Материальной основой социализма как сменяющей капитализм более прогрессивной экономической формы могут быть только реорганизация, более высокое развитие промышленности, ее приспособление к потребностям трудящихся классов, ее перестройка в целях обеспечения все более осмысленной жизни (упразднение противоположностей между городом и деревней, между духовным и физическим трудом и т.д.). Состояние данной материальной основы социализма обусловливает вместе с тем возможности и пути его конкретного осуществления. И здесь Ленин, уже в 1917 году, до завоевания государственной власти, ясно определил экономическое положение и вытекающие из него задачи пролетариата: «Диалектика истории именно такова, что война, необычайно ускорив превращение монополистического капитализма в государственно-монополистический капитализм, тем самым необычайно приблизила человечество к социализму. Империалистическая война есть канун социалистической революции. И это не только потому, что война своими ужасами порождает пролетарское восстание,— никакое восстание не создаст социализма, если он не созрел экономически,— а потому, что государственно-монополистический капитализм есть полнейшая материальная подготовка социализма, есть преддверие его, есть та ступенька исторической лестницы, между которой (ступенькой) и ступенькой, называемой социализмом, никаких промежуточных ступеней нет». Ибо «социализм есть не что иное, как государственно-капиталистическая монополия, обращенная на пользу всего народа и постольку переставшая быть капиталистической монополией»2. И в начале 1918 года: «...Государственный капитализм был бы шагом вперед против теперешнего положения дел в нашей Советской республике. Если бы примерно через полгода у нас установился государственный капитализм, это было бы громадным успехом и вернейшей гарантией того, что через год у нас окончательно упрочится и непобедимым станет социализм»3.

Данные цитаты приходится делать столь пространными, дабы развеять широко распространенную буржуазную и социал-демократическую легенду о том, что Ленин после провала «доктринерско-марксистской» попытки ввести коммунизм «одним махом» якобы заключил некий компромисс, руководствуясь «соображениями Realpolitik», и отступил от своей первоначальной политической линии. Исторической истиной является нечто прямо противоположное. Так называемый «военный коммунизм», который Ленин называл «временной мерой», обусловленной гражданской войной и разрухой, и который «не был и не мог быть политикой, отвечавшей хозяйственным задачам пролетариата», являлся отклонением от линии, по которой — согласно его теоретическому предвидению — происходит развитие в направлении к социализму4. «Военный коммунизм» представлял собой, конечно, обусловленную внутренней и внешней войной, то есть неизбежную, но всего лишь временную меру. Но, согласно Ленину, было бы роковой для революционного пролетариата ошибкой игнорировать данный характер «военного коммунизма», оценивать его в качестве реального шага в направлении социализма, как это сделали многие честные революционеры, чей теоретический уровень не был столь высоким, как у Ленина.

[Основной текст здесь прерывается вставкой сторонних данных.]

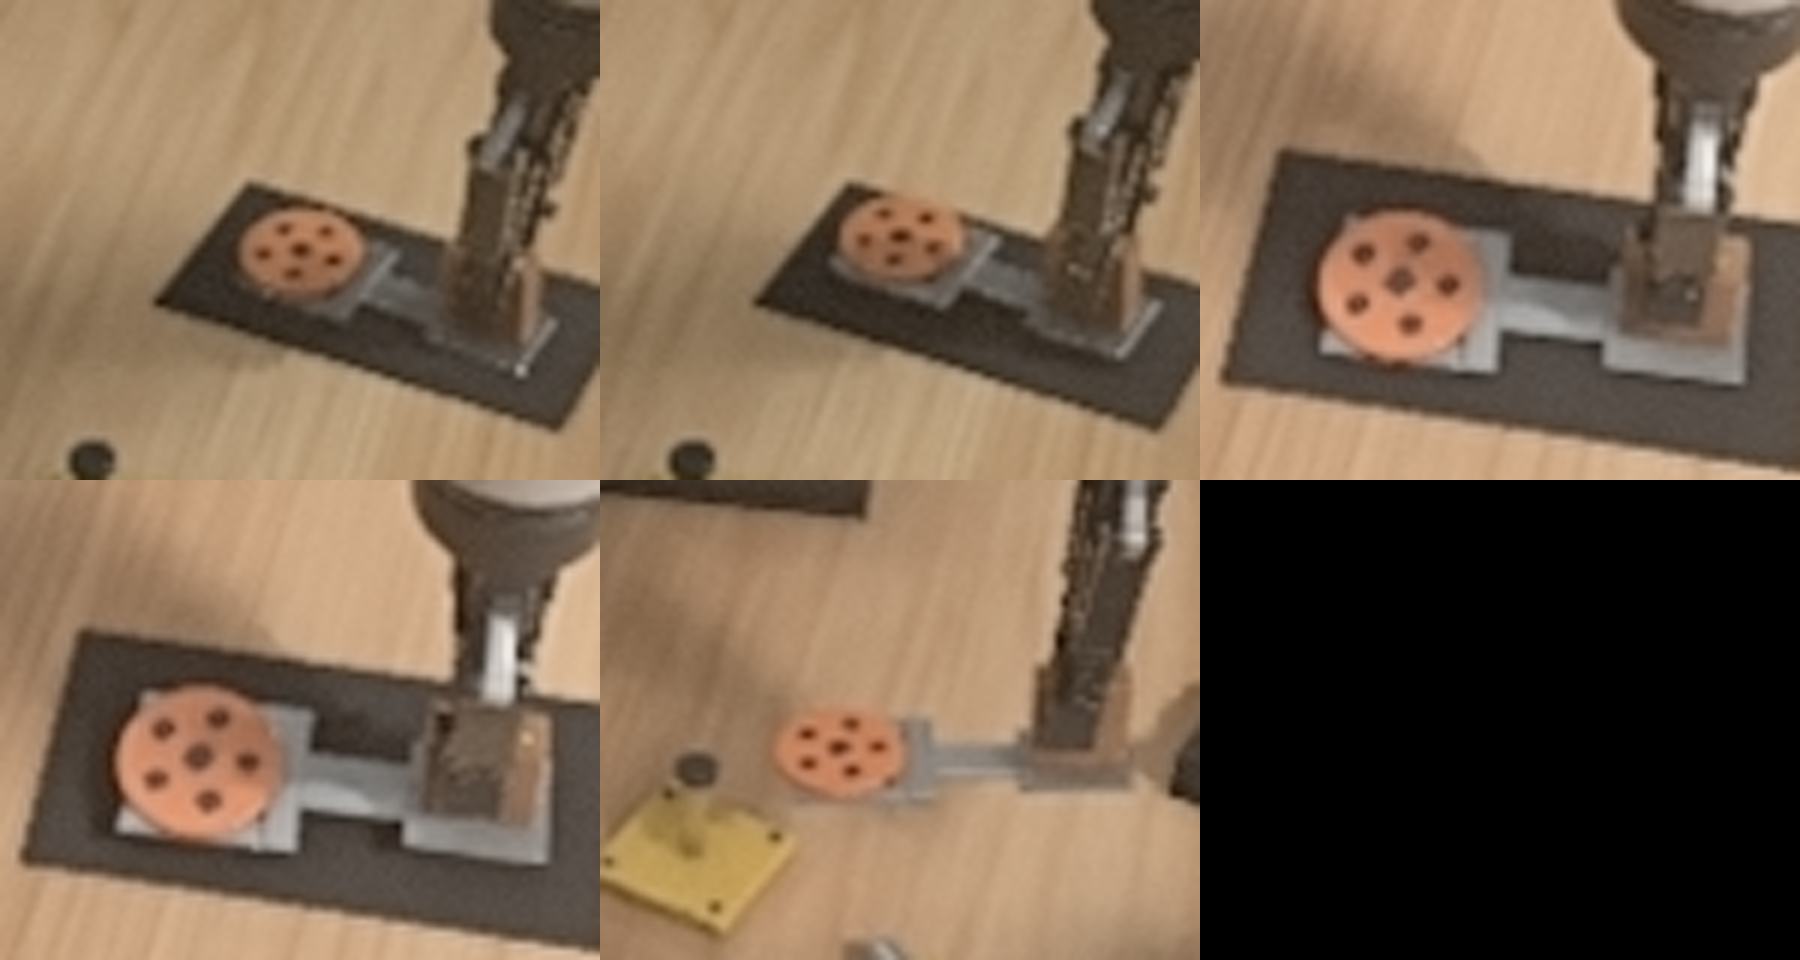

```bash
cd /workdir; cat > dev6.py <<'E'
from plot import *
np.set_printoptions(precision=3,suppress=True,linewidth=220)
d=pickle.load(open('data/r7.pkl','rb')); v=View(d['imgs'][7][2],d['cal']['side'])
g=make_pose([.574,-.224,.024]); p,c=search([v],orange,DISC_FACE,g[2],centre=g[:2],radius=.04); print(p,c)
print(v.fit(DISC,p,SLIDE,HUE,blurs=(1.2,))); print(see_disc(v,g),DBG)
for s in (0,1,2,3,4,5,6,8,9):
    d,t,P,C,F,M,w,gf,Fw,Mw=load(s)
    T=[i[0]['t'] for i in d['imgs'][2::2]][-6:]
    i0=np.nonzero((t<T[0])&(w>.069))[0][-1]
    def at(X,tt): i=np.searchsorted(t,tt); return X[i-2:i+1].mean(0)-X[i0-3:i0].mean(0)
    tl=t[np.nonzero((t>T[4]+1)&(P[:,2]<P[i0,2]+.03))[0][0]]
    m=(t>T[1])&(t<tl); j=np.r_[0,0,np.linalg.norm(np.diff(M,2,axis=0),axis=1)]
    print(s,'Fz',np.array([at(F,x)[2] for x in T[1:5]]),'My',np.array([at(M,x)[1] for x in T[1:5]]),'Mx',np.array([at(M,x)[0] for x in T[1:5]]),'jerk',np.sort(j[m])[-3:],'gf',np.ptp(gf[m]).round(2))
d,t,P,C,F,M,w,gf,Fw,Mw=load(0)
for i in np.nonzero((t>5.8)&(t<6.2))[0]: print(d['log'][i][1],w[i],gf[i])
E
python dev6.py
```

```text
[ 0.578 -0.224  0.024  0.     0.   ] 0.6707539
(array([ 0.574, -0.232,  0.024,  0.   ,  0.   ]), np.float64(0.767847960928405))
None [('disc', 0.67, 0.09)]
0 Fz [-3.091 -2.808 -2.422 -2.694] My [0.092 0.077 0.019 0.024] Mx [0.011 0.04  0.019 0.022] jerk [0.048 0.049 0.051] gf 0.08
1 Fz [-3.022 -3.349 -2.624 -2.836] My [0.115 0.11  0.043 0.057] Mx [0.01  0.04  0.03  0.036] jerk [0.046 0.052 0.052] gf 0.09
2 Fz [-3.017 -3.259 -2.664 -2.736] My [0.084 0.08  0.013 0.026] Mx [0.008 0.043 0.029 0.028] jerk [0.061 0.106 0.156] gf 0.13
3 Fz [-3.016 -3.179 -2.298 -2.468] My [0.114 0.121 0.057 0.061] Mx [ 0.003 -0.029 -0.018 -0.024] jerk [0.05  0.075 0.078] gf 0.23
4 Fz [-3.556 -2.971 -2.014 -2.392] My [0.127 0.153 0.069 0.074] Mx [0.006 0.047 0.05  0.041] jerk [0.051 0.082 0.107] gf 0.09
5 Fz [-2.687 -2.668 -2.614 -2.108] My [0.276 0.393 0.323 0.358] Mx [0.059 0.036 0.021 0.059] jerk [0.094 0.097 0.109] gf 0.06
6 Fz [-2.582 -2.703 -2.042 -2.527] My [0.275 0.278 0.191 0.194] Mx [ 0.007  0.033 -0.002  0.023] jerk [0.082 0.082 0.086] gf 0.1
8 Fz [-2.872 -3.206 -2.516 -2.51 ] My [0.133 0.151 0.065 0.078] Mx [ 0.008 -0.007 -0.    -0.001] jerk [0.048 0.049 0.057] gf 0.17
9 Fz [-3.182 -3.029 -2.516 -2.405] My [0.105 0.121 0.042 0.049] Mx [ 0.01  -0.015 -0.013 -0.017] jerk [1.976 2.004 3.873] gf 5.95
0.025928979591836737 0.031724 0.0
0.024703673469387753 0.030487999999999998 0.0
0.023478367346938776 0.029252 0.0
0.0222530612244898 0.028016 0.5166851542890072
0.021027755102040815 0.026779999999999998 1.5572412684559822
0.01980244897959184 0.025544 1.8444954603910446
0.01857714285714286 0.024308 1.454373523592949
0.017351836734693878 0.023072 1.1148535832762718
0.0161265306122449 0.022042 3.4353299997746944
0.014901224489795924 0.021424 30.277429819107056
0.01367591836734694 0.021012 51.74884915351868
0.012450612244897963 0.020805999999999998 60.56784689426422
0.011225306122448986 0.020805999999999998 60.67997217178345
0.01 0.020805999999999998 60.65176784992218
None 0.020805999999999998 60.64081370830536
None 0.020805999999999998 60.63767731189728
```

Стало быть, главное состоит не в том, до какой степени внешние формы экономической жизни сами по себе носят социалистический характер, а исключительно в том, насколько пролетариату удается фактически господствовать над тем экономическим аппаратом, который он получает в собственность с завоеванием власти и который одновременно является основой его общественного бытия, а именно,— над крупной промышленностью; и насколько ему удается фактически поставить на службу своим классовым целям данное господство. И как бы сильно ни менялись периферия его классовых целей и, сообразно с этим, средства их осуществления, однако их общая основа должна оставаться той же самой: путем руководства постоянно колеблющимися средними слоями (в особенности крестьянством) и дальше вести классовую борьбу на решающем фронте — на фронте против буржуазии. И тут ни на секунду нельзя забывать о том, что, несмотря на первую победу пролетариата, он все еще остается более слабым классом [, чем буржуазия,] и долгое время — вплоть до победы революции в мировом масштабе — будет продолжать быть таковым. Таким образом, его борьба в экономическом плане направляется двумя принципами. Во-первых, надо как можно скорее и как можно полнее остановить разрушение крупной промышленности, обусловленное мировой бойней и гражданской войной, ибо без этого базиса пролетариат неизбежно погибнет как класс. С другой стороны, нужно урегулировать все проблемы производства и распределения таким образом, чтобы сохранить крестьянство, которое благодаря революционному решению аграрного вопроса стало союзником пролетариата, в этом союзе посредством максимального удовлетворения его материальных интересов. Средства для реализации данных целей меняются в зависимости от обстоятельств. Постепенное воплощение в жизнь данных целей, однако, есть единственный способ сохранения господства пролетариата, этой первой предпосылки социализма.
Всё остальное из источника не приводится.